Harner worked with Special Collections Curator Kristen Welzenbach, Director of Conservation and Preservation Melissa Straw, and student workers Kristina Covahey ’21, Uyen Nguyen ’22, and Devin Harris ’23 to create the exhibit, which highlights pioneering women in medicine from Goucher’s history.

The idea for the exhibit came from the college’s plan to build a 35,000-square-foot addition to the Hoffberger Science Building, to be called the Science Research Center. The librarians wanted to create an exhibit showing Goucher’s history of scientific innovations.

But they were intrigued to discover, as they began their research, that so many of the women studying science in the early days of the college went on to careers in medicine. So, they decided to narrow the scope of the exhibit. Say, Are You a Doctor or a Lady? was born.

Welsh is the only Goucher faculty member highlighted in the exhibit; the rest are college alumnae. The library team looked through yearbooks, donated papers and correspondence, and other alumnae materials that have been carefully organized over the years to tell these inspiring stories.

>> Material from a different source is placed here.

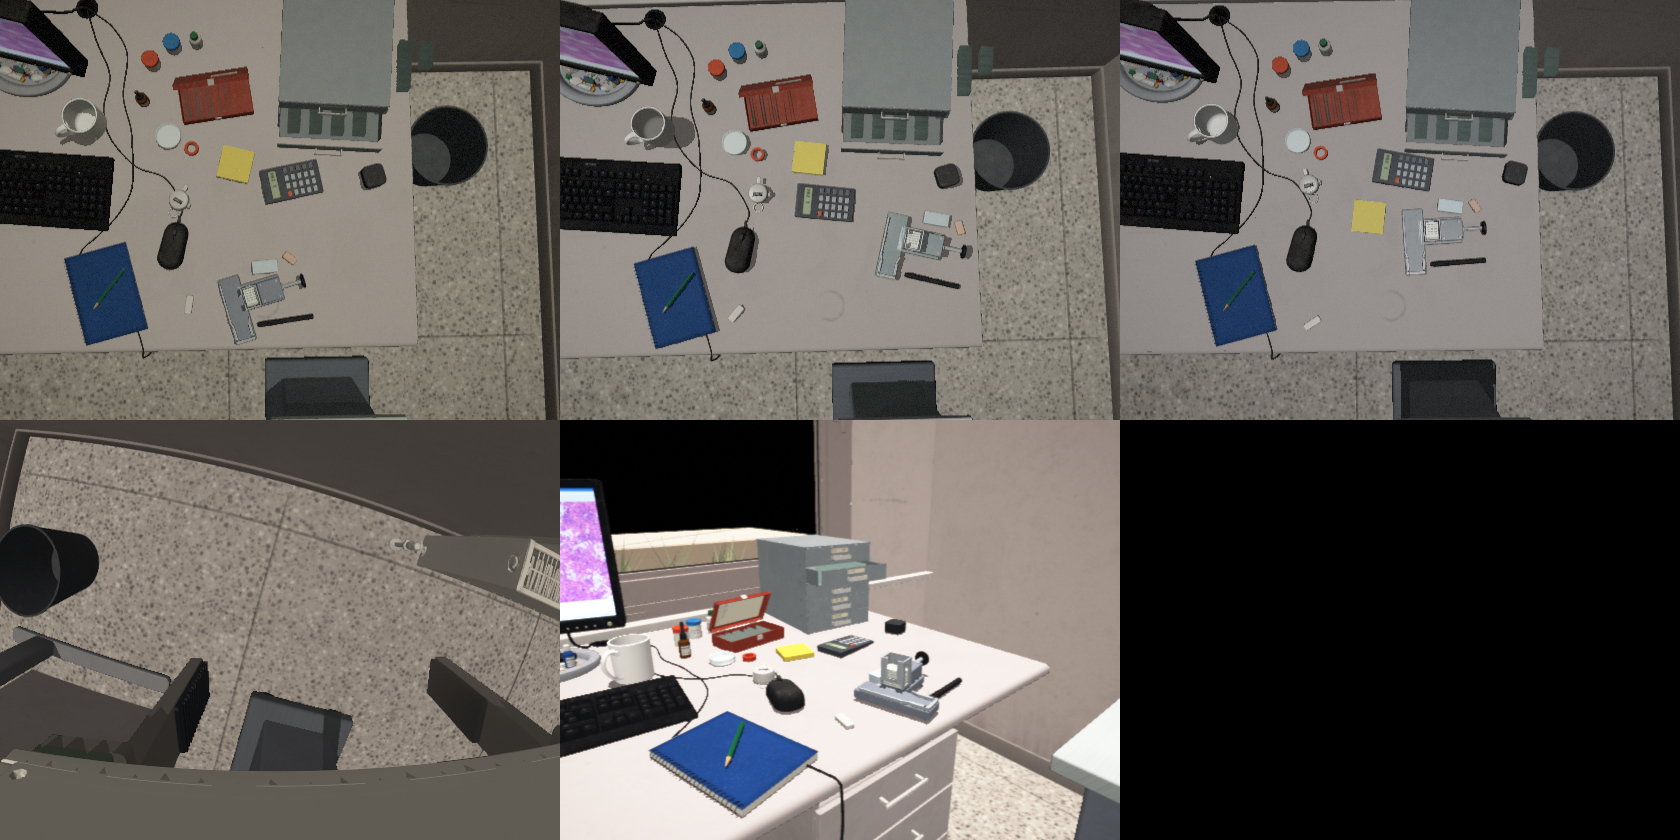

Stories like that of Genevieve Miller ’35, who after college went on to Johns Hopkins University, where she became the first person to be awarded a master of arts for studying the history of medicine. Of Florence Siebert 1918, who identified a way to separate proteins from the bacteria that causes tuberculosis, which led to the creation of TB tests. And of Bessie L. Moses 1915, who established the first birth control clinic in Maryland. It is the stories of 13 women, including the first woman to be a contracted surgeon with the army during World War I and the first obstetrician to successfully deliver healthy septuplets.

These are stories that will continue to be told and preserved for future generations. Harner said that she had not heard of some of the women they discovered in their research and was fascinated by their discoveries and impact. “The strength of character it took for them to go out and be a ‘first,’ in their fields” she says, “it’s just amazing.”